Akhirnya Tadakhua memberkati tanah ini dengan kehidupan! Musim kemarau sudah berakhir, musim tanam akhirnya tiba!
Aku membayangkan, awan-awan hujan ini tertiup sampai ke Shamasinai dan memberikan kebahagiaan yang sama pada penduduk desaku seperti penduduk ibu kota. Pasti menyenangkan melihat mereka semua berlarian keluar rumah dan menyambut datangnya hujan yang telah dinanti selama dua tahun terakhir.

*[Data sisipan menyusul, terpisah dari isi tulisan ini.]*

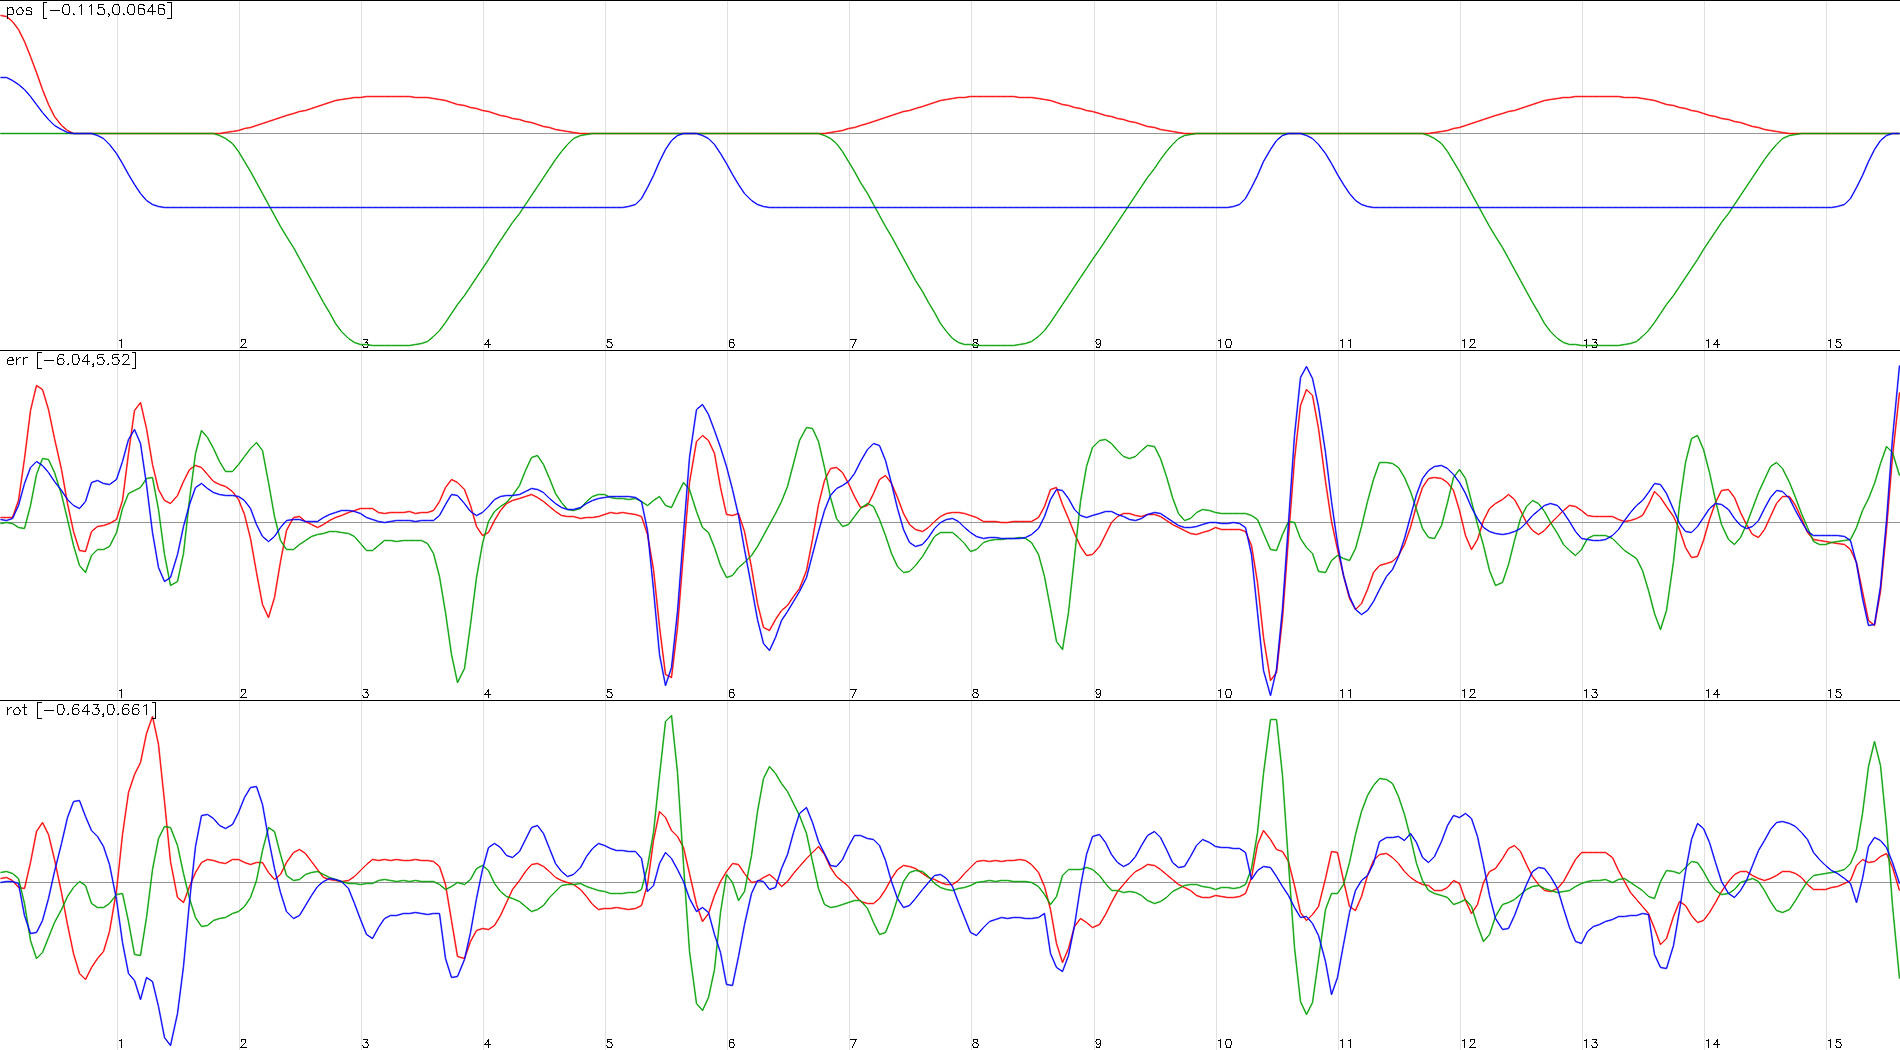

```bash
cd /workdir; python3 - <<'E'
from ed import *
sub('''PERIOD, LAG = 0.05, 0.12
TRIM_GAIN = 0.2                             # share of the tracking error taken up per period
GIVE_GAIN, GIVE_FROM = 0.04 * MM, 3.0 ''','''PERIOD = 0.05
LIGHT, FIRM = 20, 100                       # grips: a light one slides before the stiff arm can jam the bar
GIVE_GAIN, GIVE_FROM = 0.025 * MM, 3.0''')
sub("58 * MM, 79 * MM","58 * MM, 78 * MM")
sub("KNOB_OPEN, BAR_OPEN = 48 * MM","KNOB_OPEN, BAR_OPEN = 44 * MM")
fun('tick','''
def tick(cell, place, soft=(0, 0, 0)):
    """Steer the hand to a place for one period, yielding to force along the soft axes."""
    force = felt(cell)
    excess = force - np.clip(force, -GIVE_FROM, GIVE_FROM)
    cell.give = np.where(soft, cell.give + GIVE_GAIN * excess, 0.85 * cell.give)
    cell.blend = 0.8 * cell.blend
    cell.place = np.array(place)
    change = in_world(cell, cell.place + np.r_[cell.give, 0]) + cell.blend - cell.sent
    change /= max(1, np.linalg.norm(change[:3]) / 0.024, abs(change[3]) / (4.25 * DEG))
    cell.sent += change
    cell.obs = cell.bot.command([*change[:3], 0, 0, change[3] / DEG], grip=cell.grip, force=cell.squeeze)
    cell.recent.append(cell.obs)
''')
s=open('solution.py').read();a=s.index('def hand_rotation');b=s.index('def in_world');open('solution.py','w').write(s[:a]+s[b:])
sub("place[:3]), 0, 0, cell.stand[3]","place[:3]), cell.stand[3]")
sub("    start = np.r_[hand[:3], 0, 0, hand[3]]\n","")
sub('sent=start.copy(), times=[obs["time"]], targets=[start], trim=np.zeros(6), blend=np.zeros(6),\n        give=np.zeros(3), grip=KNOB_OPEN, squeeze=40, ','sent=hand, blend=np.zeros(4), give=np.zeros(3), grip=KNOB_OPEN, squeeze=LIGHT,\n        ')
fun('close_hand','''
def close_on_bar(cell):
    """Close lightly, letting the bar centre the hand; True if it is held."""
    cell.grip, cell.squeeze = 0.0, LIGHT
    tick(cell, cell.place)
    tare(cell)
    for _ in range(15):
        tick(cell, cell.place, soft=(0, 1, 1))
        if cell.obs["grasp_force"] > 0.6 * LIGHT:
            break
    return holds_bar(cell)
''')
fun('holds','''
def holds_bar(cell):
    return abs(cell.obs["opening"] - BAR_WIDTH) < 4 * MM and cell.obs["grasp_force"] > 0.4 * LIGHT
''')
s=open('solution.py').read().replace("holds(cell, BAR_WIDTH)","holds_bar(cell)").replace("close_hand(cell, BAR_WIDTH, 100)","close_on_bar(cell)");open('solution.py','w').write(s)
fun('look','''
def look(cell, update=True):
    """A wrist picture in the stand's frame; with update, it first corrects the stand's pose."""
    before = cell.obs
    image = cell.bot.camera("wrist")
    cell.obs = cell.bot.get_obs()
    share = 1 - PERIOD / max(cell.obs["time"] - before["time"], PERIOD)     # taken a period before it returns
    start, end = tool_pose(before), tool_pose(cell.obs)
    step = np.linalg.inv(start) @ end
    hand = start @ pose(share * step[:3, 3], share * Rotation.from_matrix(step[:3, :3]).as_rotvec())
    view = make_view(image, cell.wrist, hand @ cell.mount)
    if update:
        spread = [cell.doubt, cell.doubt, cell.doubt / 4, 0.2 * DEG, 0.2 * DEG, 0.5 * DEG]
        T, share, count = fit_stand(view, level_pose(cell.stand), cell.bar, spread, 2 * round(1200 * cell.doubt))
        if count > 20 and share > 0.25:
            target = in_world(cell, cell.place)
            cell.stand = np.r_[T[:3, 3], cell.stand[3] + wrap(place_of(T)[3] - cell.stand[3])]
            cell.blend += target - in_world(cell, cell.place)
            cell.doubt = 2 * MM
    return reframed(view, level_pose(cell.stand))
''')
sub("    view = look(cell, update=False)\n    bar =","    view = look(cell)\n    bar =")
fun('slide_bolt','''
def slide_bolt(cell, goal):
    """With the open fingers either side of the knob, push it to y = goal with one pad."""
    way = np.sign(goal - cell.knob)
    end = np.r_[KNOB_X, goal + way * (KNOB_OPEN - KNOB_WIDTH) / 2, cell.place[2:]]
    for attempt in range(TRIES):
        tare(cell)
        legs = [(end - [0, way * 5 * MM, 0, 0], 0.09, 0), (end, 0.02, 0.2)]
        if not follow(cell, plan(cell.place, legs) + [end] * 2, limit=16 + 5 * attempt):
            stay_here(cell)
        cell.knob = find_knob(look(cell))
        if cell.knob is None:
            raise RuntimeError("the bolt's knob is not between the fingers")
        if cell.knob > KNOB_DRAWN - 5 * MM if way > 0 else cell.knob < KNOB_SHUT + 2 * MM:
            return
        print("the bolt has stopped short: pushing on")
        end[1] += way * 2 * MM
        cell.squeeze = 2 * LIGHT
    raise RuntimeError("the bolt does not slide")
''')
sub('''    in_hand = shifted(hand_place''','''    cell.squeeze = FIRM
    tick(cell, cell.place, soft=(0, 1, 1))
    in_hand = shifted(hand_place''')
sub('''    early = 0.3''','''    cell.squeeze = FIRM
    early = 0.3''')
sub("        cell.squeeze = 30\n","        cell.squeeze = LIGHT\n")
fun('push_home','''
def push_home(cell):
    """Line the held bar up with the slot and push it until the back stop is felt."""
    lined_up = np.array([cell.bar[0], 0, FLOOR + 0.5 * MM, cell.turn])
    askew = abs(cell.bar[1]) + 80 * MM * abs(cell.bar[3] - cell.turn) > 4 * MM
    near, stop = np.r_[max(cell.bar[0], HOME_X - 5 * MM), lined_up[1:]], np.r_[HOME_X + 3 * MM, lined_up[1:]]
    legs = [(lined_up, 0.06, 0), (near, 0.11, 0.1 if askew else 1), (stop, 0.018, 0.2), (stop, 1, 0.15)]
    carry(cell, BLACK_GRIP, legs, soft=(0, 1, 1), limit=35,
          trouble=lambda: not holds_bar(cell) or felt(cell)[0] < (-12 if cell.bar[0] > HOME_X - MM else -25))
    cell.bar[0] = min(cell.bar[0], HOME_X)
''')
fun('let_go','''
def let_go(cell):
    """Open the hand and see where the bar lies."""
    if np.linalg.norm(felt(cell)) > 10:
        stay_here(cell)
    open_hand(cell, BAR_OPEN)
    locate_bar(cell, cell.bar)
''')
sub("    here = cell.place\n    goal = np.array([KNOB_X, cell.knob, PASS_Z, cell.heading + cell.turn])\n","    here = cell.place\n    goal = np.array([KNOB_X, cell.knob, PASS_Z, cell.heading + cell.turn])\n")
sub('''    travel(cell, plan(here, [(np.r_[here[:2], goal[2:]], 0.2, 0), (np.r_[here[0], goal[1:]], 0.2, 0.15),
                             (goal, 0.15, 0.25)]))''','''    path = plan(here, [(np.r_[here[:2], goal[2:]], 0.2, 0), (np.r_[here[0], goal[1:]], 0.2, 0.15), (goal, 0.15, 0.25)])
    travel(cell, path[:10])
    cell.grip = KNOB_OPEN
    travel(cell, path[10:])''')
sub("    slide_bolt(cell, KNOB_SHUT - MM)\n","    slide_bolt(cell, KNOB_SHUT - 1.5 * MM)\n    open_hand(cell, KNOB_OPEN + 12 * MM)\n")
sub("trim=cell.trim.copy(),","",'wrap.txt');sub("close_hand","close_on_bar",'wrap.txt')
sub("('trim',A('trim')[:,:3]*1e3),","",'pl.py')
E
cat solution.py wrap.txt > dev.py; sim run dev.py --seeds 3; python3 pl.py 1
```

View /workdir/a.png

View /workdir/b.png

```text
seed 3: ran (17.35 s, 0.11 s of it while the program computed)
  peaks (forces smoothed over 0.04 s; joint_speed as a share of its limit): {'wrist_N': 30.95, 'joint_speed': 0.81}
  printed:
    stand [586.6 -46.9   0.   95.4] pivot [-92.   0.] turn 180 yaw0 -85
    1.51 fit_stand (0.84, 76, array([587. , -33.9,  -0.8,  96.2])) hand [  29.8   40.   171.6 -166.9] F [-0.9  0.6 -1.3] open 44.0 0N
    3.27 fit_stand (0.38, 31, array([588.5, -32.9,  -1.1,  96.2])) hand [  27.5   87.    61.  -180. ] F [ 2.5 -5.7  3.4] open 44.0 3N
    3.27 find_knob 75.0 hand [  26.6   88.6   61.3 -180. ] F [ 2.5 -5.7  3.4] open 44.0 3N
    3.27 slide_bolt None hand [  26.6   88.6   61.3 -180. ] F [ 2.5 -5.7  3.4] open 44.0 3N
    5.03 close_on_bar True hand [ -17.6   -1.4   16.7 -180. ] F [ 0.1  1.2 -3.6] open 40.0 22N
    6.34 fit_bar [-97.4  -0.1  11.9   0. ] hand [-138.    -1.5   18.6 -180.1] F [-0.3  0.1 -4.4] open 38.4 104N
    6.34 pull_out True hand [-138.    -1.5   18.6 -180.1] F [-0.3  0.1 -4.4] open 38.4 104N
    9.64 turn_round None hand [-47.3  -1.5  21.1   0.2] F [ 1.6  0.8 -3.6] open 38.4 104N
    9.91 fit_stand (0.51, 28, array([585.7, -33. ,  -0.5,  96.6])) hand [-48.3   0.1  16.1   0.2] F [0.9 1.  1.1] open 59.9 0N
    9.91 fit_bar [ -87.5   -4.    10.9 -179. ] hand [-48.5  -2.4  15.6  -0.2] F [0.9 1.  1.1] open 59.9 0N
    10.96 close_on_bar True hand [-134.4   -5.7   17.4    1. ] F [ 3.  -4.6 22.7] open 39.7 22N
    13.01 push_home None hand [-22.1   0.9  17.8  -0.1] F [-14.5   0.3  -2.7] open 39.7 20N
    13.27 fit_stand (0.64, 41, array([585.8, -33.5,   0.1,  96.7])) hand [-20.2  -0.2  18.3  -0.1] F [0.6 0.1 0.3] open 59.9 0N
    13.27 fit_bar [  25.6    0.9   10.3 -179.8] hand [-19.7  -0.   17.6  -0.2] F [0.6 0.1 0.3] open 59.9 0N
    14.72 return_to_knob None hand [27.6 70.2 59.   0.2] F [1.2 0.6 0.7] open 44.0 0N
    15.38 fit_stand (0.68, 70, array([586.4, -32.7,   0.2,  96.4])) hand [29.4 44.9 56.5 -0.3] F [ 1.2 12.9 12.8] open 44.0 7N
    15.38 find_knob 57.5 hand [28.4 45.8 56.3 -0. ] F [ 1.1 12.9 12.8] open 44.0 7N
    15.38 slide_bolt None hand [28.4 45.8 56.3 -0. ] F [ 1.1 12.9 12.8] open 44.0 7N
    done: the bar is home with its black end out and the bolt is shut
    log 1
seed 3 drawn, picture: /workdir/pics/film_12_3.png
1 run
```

Hujan mengguyur Shasenka mulai dari siang kemarin, hingga sekarang. Sesekali ada jeda, tetapi itu tak lama. Air akan kembali turun dari awan-awan gelap yang menaungi Shasenka. Karena pencahayaan yang kurang baik, lilin-lilin maupun lampu minyak segera dihidupkan di setiap sudut rumah, tak terkecuali di ruang jahit yang sedang kutempati bersama Aminirta dan Nyonya Suani.
Kami sedang membuat pakaian untuk para pelayan, yang nantinya akan dibagikan saat tahun baru. Sejauh ini, sudah ada tiga setel pakaian yang selesai kusulam. Berbeda dari gaun pelayan perempuan, pakaian lelaki cukup disulam di bagian lipitan pakaian. Saat sedang memusatkan perhatian pada gaun yang sedang kusulam, suara gaduh terdengar dari luar ruang jahit.
"Nyonya, Nyonya, Nyonya!" Seruan itu mengalihkan perhatianku, Nyonya Suani, dan Aminirta.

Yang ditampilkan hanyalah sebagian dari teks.